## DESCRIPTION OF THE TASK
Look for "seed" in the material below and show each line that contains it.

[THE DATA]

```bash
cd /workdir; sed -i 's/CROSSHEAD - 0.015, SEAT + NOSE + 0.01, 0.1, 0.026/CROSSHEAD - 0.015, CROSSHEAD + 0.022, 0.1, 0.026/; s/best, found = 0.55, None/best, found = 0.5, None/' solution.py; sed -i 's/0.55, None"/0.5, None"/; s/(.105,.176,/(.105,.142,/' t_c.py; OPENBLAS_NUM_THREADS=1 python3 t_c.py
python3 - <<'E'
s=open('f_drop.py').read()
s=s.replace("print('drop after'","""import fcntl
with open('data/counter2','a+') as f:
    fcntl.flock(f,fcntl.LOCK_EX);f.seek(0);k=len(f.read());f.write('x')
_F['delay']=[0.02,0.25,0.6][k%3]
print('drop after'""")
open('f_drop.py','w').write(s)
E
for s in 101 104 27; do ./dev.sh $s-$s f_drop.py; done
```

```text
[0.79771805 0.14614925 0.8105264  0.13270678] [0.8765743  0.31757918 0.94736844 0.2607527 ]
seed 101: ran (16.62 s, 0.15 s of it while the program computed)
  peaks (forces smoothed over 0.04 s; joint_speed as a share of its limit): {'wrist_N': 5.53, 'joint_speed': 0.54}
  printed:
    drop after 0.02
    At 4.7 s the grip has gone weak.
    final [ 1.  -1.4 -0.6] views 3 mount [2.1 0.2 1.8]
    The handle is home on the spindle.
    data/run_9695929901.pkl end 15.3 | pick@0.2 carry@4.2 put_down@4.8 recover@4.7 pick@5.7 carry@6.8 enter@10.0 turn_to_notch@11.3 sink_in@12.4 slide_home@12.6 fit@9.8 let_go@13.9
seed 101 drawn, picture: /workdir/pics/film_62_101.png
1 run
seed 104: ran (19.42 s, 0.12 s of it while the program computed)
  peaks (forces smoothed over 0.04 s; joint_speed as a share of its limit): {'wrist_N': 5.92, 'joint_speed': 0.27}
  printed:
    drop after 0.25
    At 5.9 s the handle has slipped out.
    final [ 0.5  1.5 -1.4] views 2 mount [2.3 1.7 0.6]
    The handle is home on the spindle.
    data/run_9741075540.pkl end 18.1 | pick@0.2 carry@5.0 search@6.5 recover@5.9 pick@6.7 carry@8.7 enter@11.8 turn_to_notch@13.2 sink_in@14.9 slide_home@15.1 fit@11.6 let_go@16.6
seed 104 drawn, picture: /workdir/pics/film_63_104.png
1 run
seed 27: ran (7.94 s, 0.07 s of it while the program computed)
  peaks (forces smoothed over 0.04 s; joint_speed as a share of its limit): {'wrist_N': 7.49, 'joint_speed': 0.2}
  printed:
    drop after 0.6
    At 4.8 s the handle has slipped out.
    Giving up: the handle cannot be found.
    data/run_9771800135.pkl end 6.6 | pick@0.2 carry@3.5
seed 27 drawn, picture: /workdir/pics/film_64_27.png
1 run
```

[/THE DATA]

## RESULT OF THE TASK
seed 101: ran (16.62 s, 0.15 s of it while the program computed)
seed 101 drawn, picture: /workdir/pics/film_62_101.png
seed 104: ran (19.42 s, 0.12 s of it while the program computed)
seed 104 drawn, picture: /workdir/pics/film_63_104.png
seed 27: ran (7.94 s, 0.07 s of it while the program computed)
seed 27 drawn, picture: /workdir/pics/film_64_27.png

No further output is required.